The 82045 Locomotive Fund is in the process of building the next member of the extinct Riddles 3MT 2-6-2 82000 tank class. Unlike many of the current new build projects, which are aiming to recreate larger main-line types, the new loco is intended specifically for heritage line use.
It has been suggested that this type could be an ideal candidate for limited series production. While the Fund say that this is well beyond their own scope, they believe that making the breakthrough with 82045 could encourage others to take over in the future. Batch production would drastically reduce the unit cost of building new 82000's, estimated (2007) at between £1,250,000 and £1,500,000 for 82045.

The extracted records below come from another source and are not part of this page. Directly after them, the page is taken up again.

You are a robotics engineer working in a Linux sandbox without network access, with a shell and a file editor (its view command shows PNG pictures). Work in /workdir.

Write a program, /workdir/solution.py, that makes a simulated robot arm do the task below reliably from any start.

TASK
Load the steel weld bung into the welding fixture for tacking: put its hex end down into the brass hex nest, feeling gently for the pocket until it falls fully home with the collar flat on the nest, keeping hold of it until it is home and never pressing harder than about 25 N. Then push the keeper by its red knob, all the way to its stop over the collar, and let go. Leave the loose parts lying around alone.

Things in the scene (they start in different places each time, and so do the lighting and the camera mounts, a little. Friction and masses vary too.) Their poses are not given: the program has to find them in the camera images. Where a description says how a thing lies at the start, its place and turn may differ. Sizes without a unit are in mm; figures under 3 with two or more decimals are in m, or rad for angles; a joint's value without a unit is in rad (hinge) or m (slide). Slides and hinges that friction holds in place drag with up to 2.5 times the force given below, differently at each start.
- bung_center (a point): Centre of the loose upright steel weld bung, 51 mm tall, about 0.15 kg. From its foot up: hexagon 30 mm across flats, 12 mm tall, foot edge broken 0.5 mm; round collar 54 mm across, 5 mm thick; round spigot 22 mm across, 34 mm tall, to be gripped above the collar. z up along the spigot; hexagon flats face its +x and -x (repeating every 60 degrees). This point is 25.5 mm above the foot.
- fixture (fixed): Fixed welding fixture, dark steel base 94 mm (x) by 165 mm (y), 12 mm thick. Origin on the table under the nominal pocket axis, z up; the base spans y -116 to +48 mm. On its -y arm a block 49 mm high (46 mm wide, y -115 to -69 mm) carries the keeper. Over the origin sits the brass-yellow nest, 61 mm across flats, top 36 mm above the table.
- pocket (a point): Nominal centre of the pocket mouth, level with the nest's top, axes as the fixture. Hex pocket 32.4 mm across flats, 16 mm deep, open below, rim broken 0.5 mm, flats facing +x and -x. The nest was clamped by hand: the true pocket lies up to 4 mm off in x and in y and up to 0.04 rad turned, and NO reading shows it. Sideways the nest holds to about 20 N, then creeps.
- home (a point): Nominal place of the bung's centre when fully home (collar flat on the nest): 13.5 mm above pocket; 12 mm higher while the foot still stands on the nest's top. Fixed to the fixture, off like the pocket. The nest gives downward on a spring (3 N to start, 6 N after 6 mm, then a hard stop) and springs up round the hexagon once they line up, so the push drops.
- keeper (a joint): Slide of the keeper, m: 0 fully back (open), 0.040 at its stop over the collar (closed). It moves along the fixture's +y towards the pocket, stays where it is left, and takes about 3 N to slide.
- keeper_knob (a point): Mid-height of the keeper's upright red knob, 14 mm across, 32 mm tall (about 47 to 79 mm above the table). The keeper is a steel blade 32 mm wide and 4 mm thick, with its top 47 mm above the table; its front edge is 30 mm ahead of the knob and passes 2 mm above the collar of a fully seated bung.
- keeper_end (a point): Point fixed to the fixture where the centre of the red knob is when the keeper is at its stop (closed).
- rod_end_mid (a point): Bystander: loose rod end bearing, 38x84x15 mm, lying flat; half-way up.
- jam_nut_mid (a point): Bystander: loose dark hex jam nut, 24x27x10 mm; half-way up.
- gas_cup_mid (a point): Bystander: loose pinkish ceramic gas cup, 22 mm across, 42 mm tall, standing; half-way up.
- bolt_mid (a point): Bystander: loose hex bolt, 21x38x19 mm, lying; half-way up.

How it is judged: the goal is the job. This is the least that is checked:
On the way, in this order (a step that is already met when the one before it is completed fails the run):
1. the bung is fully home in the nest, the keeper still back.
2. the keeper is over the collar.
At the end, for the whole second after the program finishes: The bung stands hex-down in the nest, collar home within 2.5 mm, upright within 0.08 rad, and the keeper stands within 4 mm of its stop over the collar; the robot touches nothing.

Success with this project would also open the door to the recreation of the elegant Riddles Class 3 77000 mogul, another extinct type which is eminently well suited to service on today's heritage lines.
The driving force behind the 82045 project is the conviction that the days of working steam are numbered without an initiative of this kind: even the most recently-built of existing BR Standard locomotives are now all but 50 years old, with all the attendant problems of maintenance and repair that this will increasingly cause their owners. It seems hardly feasible that the current fleet will continue to be able to run day-to-day services in another 50 (and probably far fewer) years, but their lives will certainly be prolonged if they work alongside new engines that can shoulder some of the burden.

What might have been: in this scene, painted by Edinburgh based railway artist Robin Barnes, an almost-new 82045 pilots a GWR 'Dukedog' on the Cambrian in the spring of 1956.